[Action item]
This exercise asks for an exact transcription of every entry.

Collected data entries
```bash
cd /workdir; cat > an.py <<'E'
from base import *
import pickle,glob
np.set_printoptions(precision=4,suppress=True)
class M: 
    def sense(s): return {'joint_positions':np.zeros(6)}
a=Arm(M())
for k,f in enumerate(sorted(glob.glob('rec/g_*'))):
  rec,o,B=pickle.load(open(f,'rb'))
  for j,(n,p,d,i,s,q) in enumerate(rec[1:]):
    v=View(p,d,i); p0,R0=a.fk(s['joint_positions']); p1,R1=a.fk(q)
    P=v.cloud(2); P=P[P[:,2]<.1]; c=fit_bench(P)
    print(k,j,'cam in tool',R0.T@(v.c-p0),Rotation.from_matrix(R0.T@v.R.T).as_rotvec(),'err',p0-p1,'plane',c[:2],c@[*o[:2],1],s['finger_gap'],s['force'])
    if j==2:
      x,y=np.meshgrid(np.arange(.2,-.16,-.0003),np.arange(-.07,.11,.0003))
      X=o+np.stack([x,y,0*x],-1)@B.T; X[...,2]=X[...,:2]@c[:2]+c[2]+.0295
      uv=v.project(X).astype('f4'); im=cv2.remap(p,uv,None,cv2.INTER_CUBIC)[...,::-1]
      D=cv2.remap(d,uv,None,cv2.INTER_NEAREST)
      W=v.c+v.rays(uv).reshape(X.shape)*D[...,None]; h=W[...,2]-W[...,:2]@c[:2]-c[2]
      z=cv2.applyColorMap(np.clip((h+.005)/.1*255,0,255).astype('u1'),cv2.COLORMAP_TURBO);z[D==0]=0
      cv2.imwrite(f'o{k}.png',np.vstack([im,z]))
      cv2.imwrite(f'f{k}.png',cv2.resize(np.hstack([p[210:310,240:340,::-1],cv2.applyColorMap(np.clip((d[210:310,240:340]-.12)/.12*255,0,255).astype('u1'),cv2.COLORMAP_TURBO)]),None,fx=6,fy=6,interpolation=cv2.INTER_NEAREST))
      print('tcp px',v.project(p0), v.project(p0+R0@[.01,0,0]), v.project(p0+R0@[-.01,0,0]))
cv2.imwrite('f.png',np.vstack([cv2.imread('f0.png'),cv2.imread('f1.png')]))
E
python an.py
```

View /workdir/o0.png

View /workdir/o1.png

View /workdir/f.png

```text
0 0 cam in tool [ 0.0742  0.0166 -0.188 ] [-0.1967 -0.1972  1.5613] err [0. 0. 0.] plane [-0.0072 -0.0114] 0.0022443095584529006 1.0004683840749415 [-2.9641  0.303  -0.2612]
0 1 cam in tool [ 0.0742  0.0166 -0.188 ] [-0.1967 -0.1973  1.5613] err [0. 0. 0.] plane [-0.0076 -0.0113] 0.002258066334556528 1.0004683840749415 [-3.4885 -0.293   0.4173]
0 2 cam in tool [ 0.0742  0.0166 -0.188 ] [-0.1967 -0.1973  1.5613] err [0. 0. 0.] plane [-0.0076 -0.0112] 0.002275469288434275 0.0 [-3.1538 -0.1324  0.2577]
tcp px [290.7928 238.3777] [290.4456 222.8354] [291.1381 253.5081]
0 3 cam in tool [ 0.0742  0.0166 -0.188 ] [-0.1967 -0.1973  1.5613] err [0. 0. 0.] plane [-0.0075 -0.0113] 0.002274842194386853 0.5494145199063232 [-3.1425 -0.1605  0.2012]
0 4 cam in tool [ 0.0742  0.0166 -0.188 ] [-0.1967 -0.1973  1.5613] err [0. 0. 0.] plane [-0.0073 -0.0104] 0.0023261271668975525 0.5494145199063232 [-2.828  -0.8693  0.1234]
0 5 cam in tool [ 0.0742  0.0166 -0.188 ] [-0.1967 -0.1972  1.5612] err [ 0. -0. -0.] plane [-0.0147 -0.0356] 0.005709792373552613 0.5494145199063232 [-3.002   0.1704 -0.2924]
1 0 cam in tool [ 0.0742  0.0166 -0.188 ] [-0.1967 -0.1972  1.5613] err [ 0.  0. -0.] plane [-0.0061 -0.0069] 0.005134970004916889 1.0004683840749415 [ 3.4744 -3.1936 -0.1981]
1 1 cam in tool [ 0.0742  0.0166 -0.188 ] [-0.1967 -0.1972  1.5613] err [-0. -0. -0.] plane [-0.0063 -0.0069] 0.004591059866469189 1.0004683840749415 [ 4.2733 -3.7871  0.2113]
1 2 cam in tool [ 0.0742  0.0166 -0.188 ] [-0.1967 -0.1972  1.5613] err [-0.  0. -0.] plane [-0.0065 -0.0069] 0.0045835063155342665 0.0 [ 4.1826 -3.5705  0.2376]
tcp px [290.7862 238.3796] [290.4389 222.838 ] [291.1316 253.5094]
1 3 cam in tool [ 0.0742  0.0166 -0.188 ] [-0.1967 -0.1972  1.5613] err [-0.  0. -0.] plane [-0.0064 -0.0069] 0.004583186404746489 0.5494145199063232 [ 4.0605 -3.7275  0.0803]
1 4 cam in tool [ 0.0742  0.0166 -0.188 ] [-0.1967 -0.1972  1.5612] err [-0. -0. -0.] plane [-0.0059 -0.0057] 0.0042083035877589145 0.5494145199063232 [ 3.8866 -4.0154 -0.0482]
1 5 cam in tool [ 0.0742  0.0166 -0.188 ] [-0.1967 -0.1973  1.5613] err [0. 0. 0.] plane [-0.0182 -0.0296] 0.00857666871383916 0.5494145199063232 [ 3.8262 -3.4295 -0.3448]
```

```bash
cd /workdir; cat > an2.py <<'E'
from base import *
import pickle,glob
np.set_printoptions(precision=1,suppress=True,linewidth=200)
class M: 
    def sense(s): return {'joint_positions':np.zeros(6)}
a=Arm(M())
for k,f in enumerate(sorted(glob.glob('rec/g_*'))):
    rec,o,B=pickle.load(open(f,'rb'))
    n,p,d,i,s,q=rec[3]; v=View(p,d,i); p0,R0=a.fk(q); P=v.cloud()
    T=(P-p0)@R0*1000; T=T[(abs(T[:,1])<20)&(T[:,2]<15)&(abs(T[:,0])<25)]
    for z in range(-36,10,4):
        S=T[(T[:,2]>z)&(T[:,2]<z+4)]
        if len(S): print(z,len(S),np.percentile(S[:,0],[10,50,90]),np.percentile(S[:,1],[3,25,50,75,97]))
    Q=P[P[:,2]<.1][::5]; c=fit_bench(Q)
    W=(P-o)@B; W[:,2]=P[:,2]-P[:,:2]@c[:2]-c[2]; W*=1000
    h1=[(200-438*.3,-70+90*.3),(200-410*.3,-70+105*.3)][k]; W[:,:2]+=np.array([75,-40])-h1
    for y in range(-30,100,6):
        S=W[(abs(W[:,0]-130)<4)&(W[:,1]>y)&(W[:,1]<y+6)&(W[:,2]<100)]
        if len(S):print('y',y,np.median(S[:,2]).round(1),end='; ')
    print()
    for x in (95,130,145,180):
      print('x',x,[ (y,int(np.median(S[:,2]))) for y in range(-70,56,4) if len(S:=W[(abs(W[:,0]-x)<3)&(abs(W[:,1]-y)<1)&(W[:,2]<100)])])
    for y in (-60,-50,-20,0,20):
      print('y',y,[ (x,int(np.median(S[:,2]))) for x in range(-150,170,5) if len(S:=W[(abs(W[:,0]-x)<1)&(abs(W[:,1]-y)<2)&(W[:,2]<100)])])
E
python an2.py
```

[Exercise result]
```bash
cd /workdir; cat > an.py <<'E'
from base import *
import pickle,glob
np.set_printoptions(precision=4,suppress=True)
class M: 
    def sense(s): return {'joint_positions':np.zeros(6)}
a=Arm(M())
for k,f in enumerate(sorted(glob.glob('rec/g_*'))):
  rec,o,B=pickle.load(open(f,'rb'))
  for j,(n,p,d,i,s,q) in enumerate(rec[1:]):
    v=View(p,d,i); p0,R0=a.fk(s['joint_positions']); p1,R1=a.fk(q)
    P=v.cloud(2); P=P[P[:,2]<.1]; c=fit_bench(P)
    print(k,j,'cam in tool',R0.T@(v.c-p0),Rotation.from_matrix(R0.T@v.R.T).as_rotvec(),'err',p0-p1,'plane',c[:2],c@[*o[:2],1],s['finger_gap'],s['force'])
    if j==2:
      x,y=np.meshgrid(np.arange(.2,-.16,-.0003),np.arange(-.07,.11,.0003))
      X=o+np.stack([x,y,0*x],-1)@B.T; X[...,2]=X[...,:2]@c[:2]+c[2]+.0295
      uv=v.project(X).astype('f4'); im=cv2.remap(p,uv,None,cv2.INTER_CUBIC)[...,::-1]
      D=cv2.remap(d,uv,None,cv2.INTER_NEAREST)
      W=v.c+v.rays(uv).reshape(X.shape)*D[...,None]; h=W[...,2]-W[...,:2]@c[:2]-c[2]
      z=cv2.applyColorMap(np.clip((h+.005)/.1*255,0,255).astype('u1'),cv2.COLORMAP_TURBO);z[D==0]=0
      cv2.imwrite(f'o{k}.png',np.vstack([im,z]))
      cv2.imwrite(f'f{k}.png',cv2.resize(np.hstack([p[210:310,240:340,::-1],cv2.applyColorMap(np.clip((d[210:310,240:340]-.12)/.12*255,0,255).astype('u1'),cv2.COLORMAP_TURBO)]),None,fx=6,fy=6,interpolation=cv2.INTER_NEAREST))
      print('tcp px',v.project(p0), v.project(p0+R0@[.01,0,0]), v.project(p0+R0@[-.01,0,0]))
cv2.imwrite('f.png',np.vstack([cv2.imread('f0.png'),cv2.imread('f1.png')]))
E
python an.py
```

View /workdir/o0.png

View /workdir/o1.png

View /workdir/f.png

```text
0 0 cam in tool [ 0.0742  0.0166 -0.188 ] [-0.1967 -0.1972  1.5613] err [0. 0. 0.] plane [-0.0072 -0.0114] 0.0022443095584529006 1.0004683840749415 [-2.9641  0.303  -0.2612]
0 1 cam in tool [ 0.0742  0.0166 -0.188 ] [-0.1967 -0.1973  1.5613] err [0. 0. 0.] plane [-0.0076 -0.0113] 0.002258066334556528 1.0004683840749415 [-3.4885 -0.293   0.4173]
0 2 cam in tool [ 0.0742  0.0166 -0.188 ] [-0.1967 -0.1973  1.5613] err [0. 0. 0.] plane [-0.0076 -0.0112] 0.002275469288434275 0.0 [-3.1538 -0.1324  0.2577]
tcp px [290.7928 238.3777] [290.4456 222.8354] [291.1381 253.5081]
0 3 cam in tool [ 0.0742  0.0166 -0.188 ] [-0.1967 -0.1973  1.5613] err [0. 0. 0.] plane [-0.0075 -0.0113] 0.002274842194386853 0.5494145199063232 [-3.1425 -0.1605  0.2012]
0 4 cam in tool [ 0.0742  0.0166 -0.188 ] [-0.1967 -0.1973  1.5613] err [0. 0. 0.] plane [-0.0073 -0.0104] 0.0023261271668975525 0.5494145199063232 [-2.828  -0.8693  0.1234]
0 5 cam in tool [ 0.0742  0.0166 -0.188 ] [-0.1967 -0.1972  1.5612] err [ 0. -0. -0.] plane [-0.0147 -0.0356] 0.005709792373552613 0.5494145199063232 [-3.002   0.1704 -0.2924]
1 0 cam in tool [ 0.0742  0.0166 -0.188 ] [-0.1967 -0.1972  1.5613] err [ 0.  0. -0.] plane [-0.0061 -0.0069] 0.005134970004916889 1.0004683840749415 [ 3.4744 -3.1936 -0.1981]
1 1 cam in tool [ 0.0742  0.0166 -0.188 ] [-0.1967 -0.1972  1.5613] err [-0. -0. -0.] plane [-0.0063 -0.0069] 0.004591059866469189 1.0004683840749415 [ 4.2733 -3.7871  0.2113]
1 2 cam in tool [ 0.0742  0.0166 -0.188 ] [-0.1967 -0.1972  1.5613] err [-0.  0. -0.] plane [-0.0065 -0.0069] 0.0045835063155342665 0.0 [ 4.1826 -3.5705  0.2376]
tcp px [290.7862 238.3796] [290.4389 222.838 ] [291.1316 253.5094]
1 3 cam in tool [ 0.0742  0.0166 -0.188 ] [-0.1967 -0.1972  1.5613] err [-0.  0. -0.] plane [-0.0064 -0.0069] 0.004583186404746489 0.5494145199063232 [ 4.0605 -3.7275  0.0803]
1 4 cam in tool [ 0.0742  0.0166 -0.188 ] [-0.1967 -0.1972  1.5612] err [-0. -0. -0.] plane [-0.0059 -0.0057] 0.0042083035877589145 0.5494145199063232 [ 3.8866 -4.0154 -0.0482]
1 5 cam in tool [ 0.0742  0.0166 -0.188 ] [-0.1967 -0.1973  1.5613] err [0. 0. 0.] plane [-0.0182 -0.0296] 0.00857666871383916 0.5494145199063232 [ 3.8262 -3.4295 -0.3448]
```

```bash
cd /workdir; cat > an2.py <<'E'
from base import *
import pickle,glob
np.set_printoptions(precision=1,suppress=True,linewidth=200)
class M: 
    def sense(s): return {'joint_positions':np.zeros(6)}
a=Arm(M())
for k,f in enumerate(sorted(glob.glob('rec/g_*'))):
    rec,o,B=pickle.load(open(f,'rb'))
    n,p,d,i,s,q=rec[3]; v=View(p,d,i); p0,R0=a.fk(q); P=v.cloud()
    T=(P-p0)@R0*1000; T=T[(abs(T[:,1])<20)&(T[:,2]<15)&(abs(T[:,0])<25)]
    for z in range(-36,10,4):
        S=T[(T[:,2]>z)&(T[:,2]<z+4)]
        if len(S): print(z,len(S),np.percentile(S[:,0],[10,50,90]),np.percentile(S[:,1],[3,25,50,75,97]))
    Q=P[P[:,2]<.1][::5]; c=fit_bench(Q)
    W=(P-o)@B; W[:,2]=P[:,2]-P[:,:2]@c[:2]-c[2]; W*=1000
    h1=[(200-438*.3,-70+90*.3),(200-410*.3,-70+105*.3)][k]; W[:,:2]+=np.array([75,-40])-h1
    for y in range(-30,100,6):
        S=W[(abs(W[:,0]-130)<4)&(W[:,1]>y)&(W[:,1]<y+6)&(W[:,2]<100)]
        if len(S):print('y',y,np.median(S[:,2]).round(1),end='; ')
    print()
    for x in (95,130,145,180):
      print('x',x,[ (y,int(np.median(S[:,2]))) for y in range(-70,56,4) if len(S:=W[(abs(W[:,0]-x)<3)&(abs(W[:,1]-y)<1)&(W[:,2]<100)])])
    for y in (-60,-50,-20,0,20):
      print('y',y,[ (x,int(np.median(S[:,2]))) for x in range(-150,170,5) if len(S:=W[(abs(W[:,0]-x)<1)&(abs(W[:,1]-y)<2)&(W[:,2]<100)])])
E
python an2.py
```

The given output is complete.